The crop samples were examined for changes in the residue levels of pesticides during processing and/or cooking process after harvest. The present study was aimed at the estimation of pesticide residue intake through food and the effects of processing and cooking on the pesticide residue levels in foodstuffs after harvest.
The residue levels of pesticides in several crop samples at harvest were compared with those after processing and/or cooking, and the residual amount ratio (RAR, %) to the initial value was calculated on the basis of the total amount of pesticide residues for each crop sample. In addition, the processing factor (Pf) was determined by dividing the concentration (mg/kg) of pesticide residues in processed and/or cooked products by the initial concentration in the original crop sample at harvest. The Pf is useful to estimate the exposure amount of each pesticide residue for risk assessment. It is also helpful to set MRLs for processed foods. The correlation of these RARs and Pfs with the physical and chemical properties of pesticides was also examined. The results of these investigations on each crop sample were as follows.

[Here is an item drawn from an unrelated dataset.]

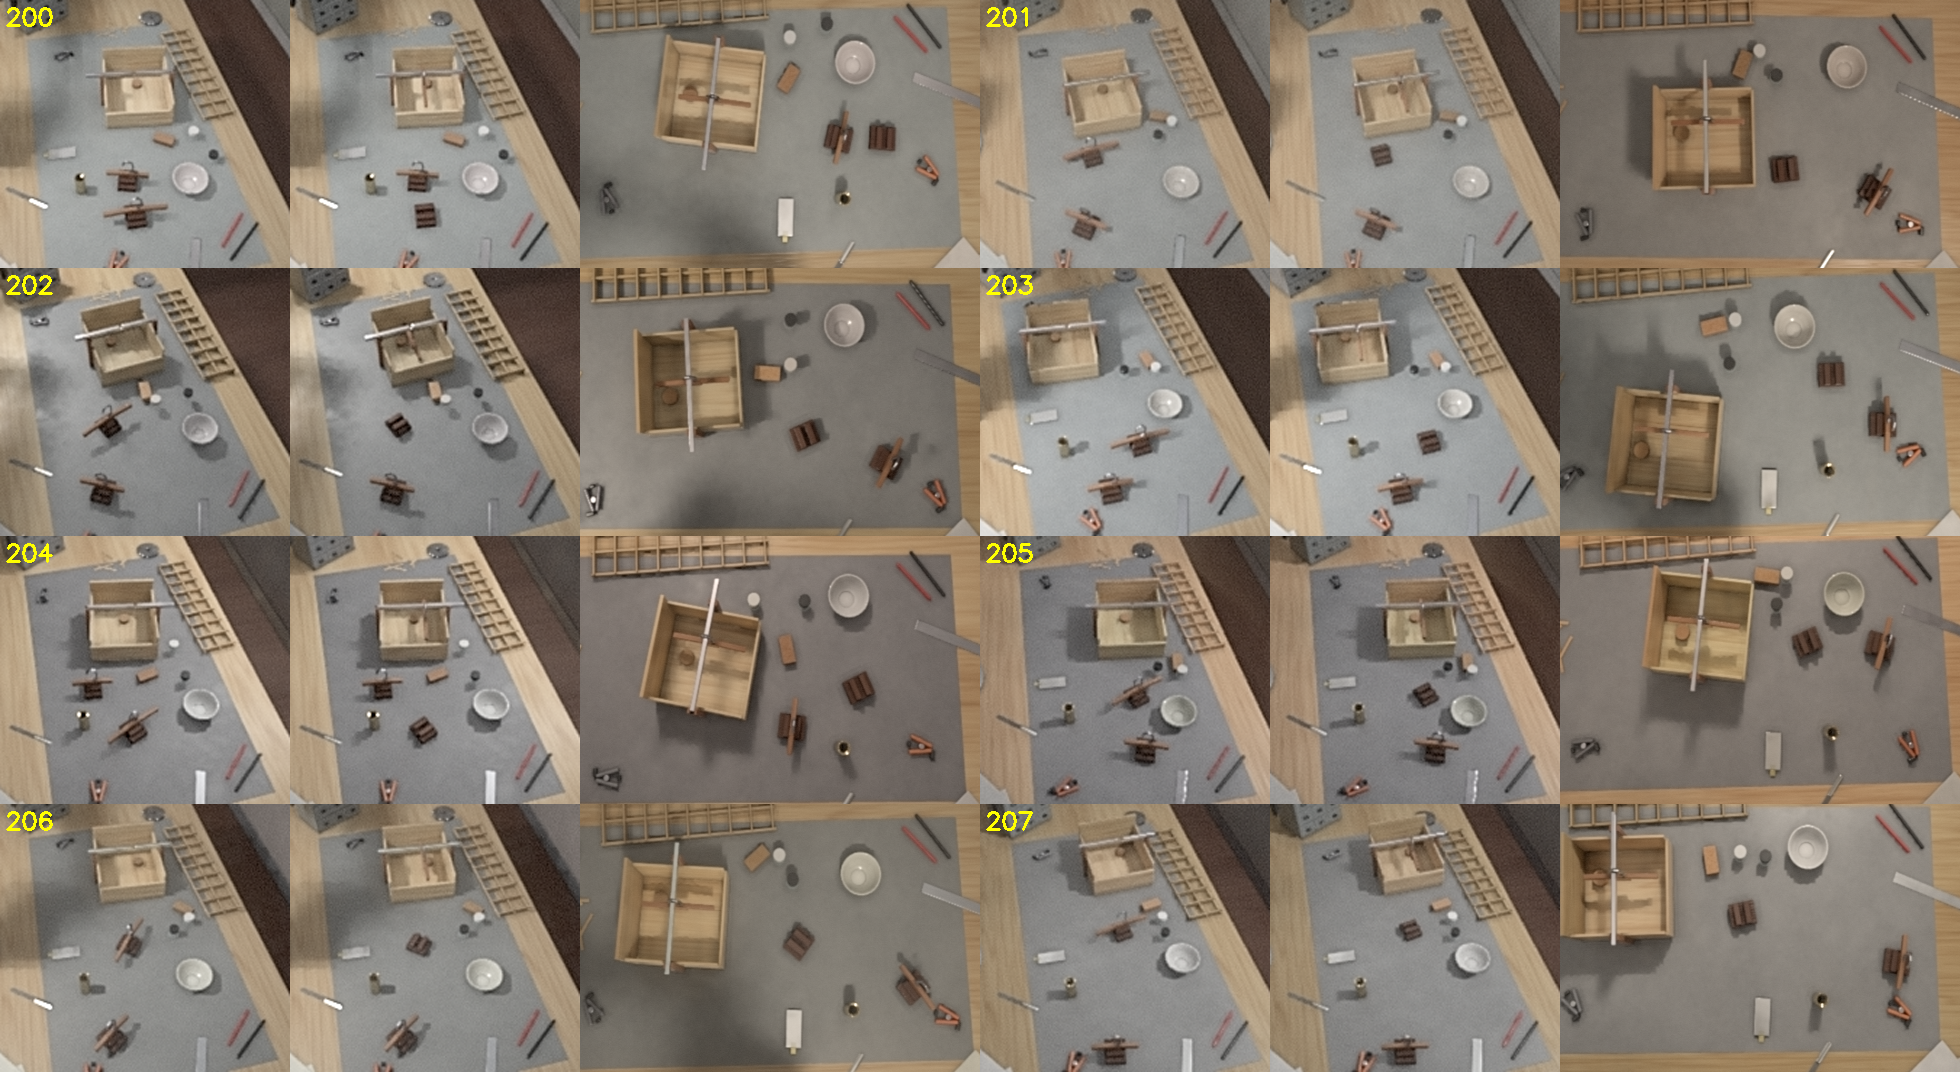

1.1. Rice sample5)Test samples were prepared after the preharvest application of pesticides in Japan and the USA.
The effects of processing and cooking on the pesticide residue levels in rice samples were investigated for 12 pesticides. The processing and cooking methods are shown in Fig. 1. In the polishing process, the RARs (%, total pesticide residue amount in the product/that in brown rice) of polished rice ranged from 9.7 to 65%. These values varied from pesticide to pesticide. The Pfs [pesticide concentration (mg/kg) in the product/that in brown rice] of polished rice ranged from 0.11 to 0.73 (Table 1). The loss of pesticides during processing and/or cooking did not correlate to any single physical or chemical property. Investigation of the changes in pesticide residues during processing and/or cooking is useful not only to establish MRLs but also to recognize actual levels of pesticide residues in food. The concentrations of pesticide residues were determined using a GC(NPD), an HPLC, a GC-MS, or an LC-MS.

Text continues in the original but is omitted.